Alpejski PŚ: Hirscher wygrał, Matt zdyskwalifikowany

Dodano:   /  Zmieniono: 
Marcel Hirscher (fot. EPA/GEORGI LICOVSKI/PAP) 
Austriak Marcel Hirscher wygrał w bułgarskiej miejscowości Bansko slalom zaliczany do klasyfikacji alpejskiego Pucharu Świata. Drugi po obu przejazdach jego rodak Mario Matt - dwukrotny mistrz świata w tej konkurencji - został zdyskwalifikowany.
W tej sytuacji drugie miejsce zajął Szwed Andre Myhrer (strata 0,57 s), wicelider po pierwszym przejeździe, a trzecie Włoch Stefano Gross (0,90 s). Polacy nie startowali. O pechu może mówić Felix Neureuther. Niemiecki alpejczyk zajmował na półmetku trzecie miejsce, ale w finałowym przejeździe popełnił błąd już... przy pierwszej tyczce i nie mógł kontynuować zawodów.

Chwilę wcześniej znakomicie spisał się niespełna 32-letni Matt - dwukrotny mistrz świata w slalomie (2001, 2007). Austriak, który wygrał ubiegłoroczne zawody w Bułgarii, szybko przejechał drugi przejazd, objął zdecydowanie prowadzenie i czekał na wyniki rywali. Wspomniany Neureuther sam się wyeliminował, Szwed Myhrer pojechał ostrożnie i spadł w klasyfikacji za Matta, więc na górze pozostał tylko Hirscher. Lider nie zmarnował szansy i obronił pierwsze miejsce.

W oficjalnych wynikach Matt jeszcze przez kilkadziesiąt minut po zawodach zajmował drugą lokatę (tylko 0,16 s za Hirscherem), ale po obejrzeniu zapisu wideo z przejazdu Austriaka Międzynarodowa Federacja Narciarska (FIS) postanowiła go zdyskwalifikować. Jak wykazała powtórka telewizyjna, Matt najechał na jedną z tyczek.

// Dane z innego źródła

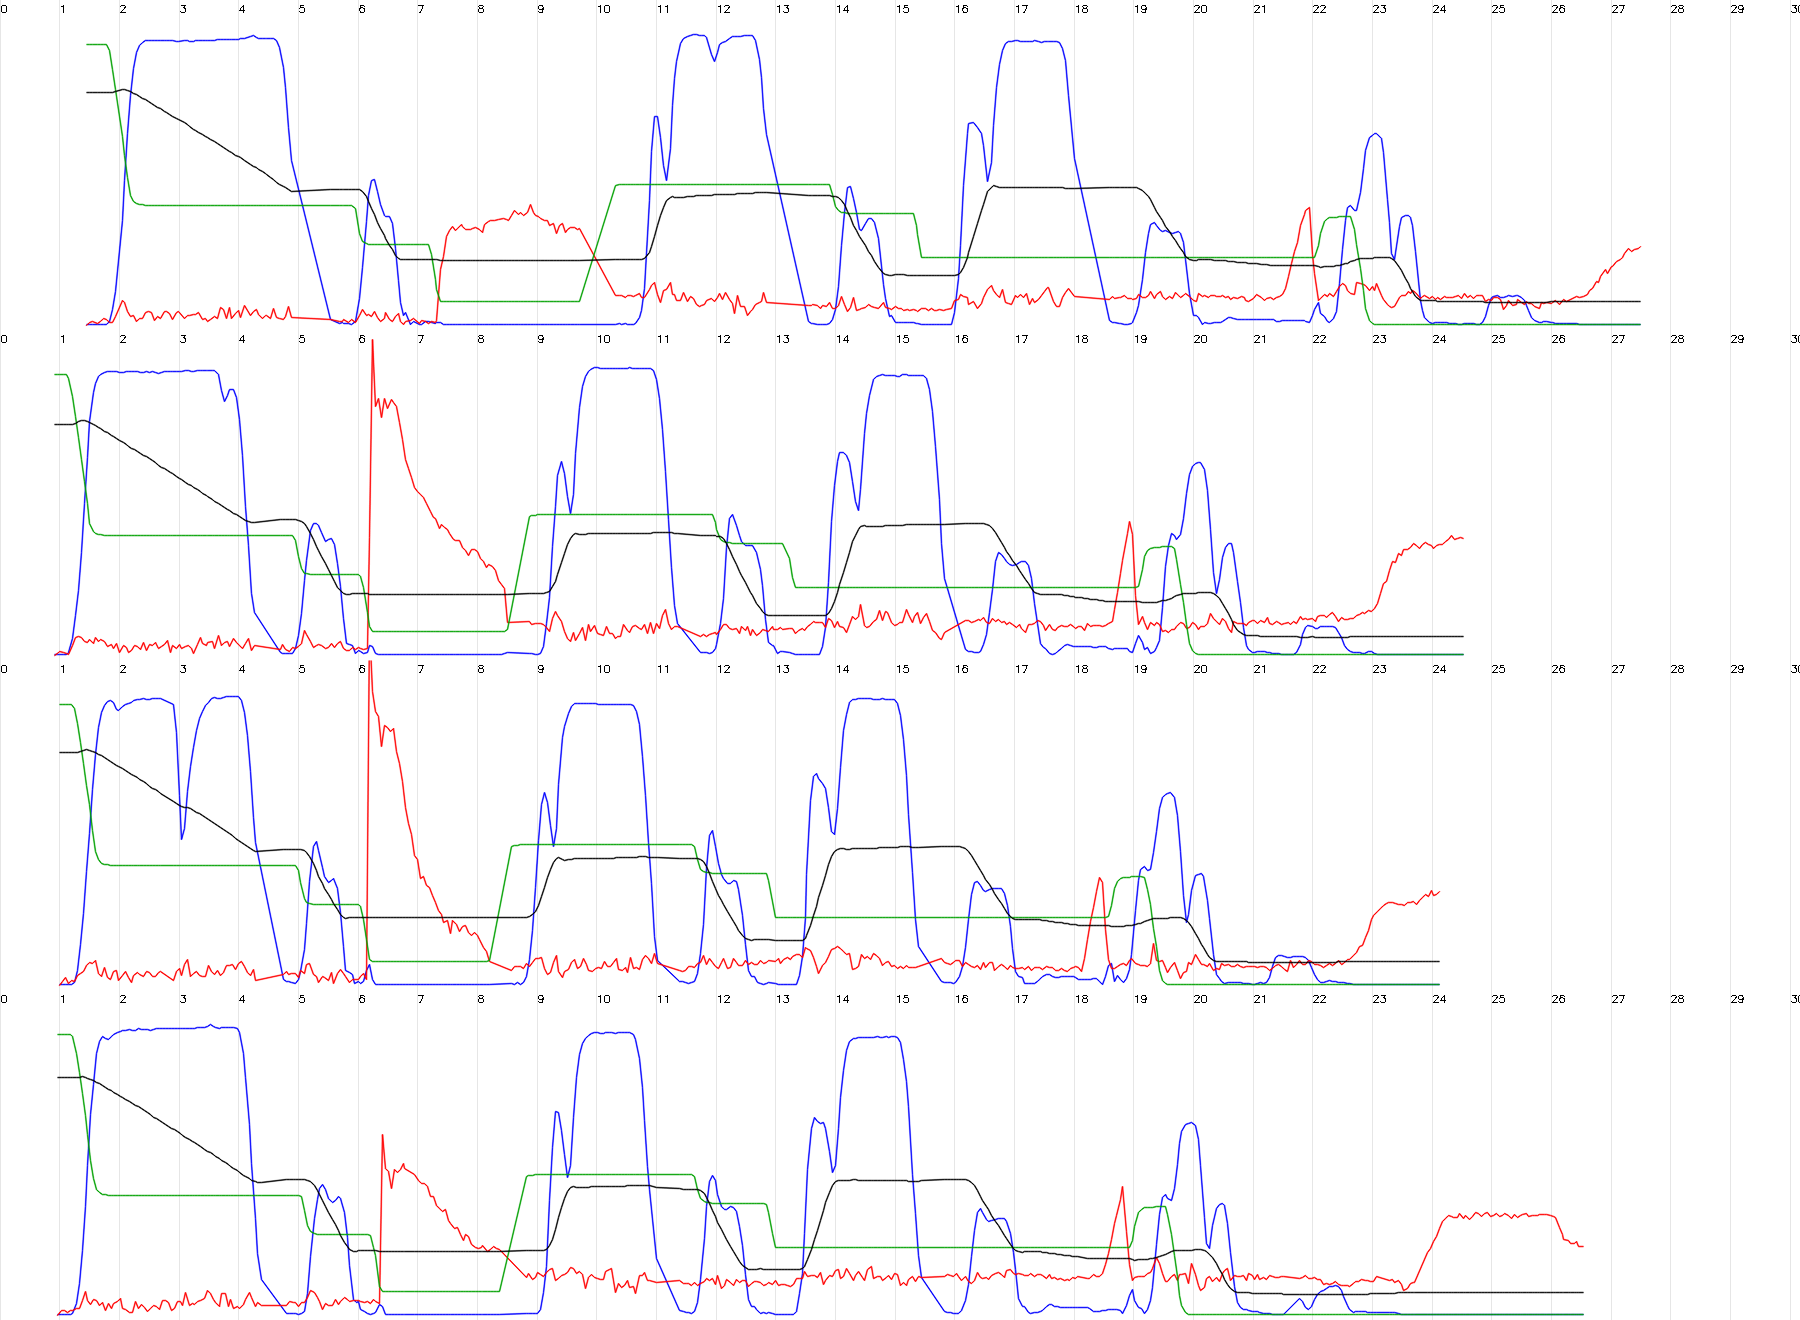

Dla niespełna 23-letniego Hirschera zawody w Bułgarii były bardzo udane. Dzień wcześniej okazał się tam najlepszy w gigancie. W klasyfikacji generalnej Pucharu Świata Austriak zajmuje drugie miejsce, tracąc już tylko 18 punktów do kontuzjowanego obecnie Chorwata Ivicy Kostelica.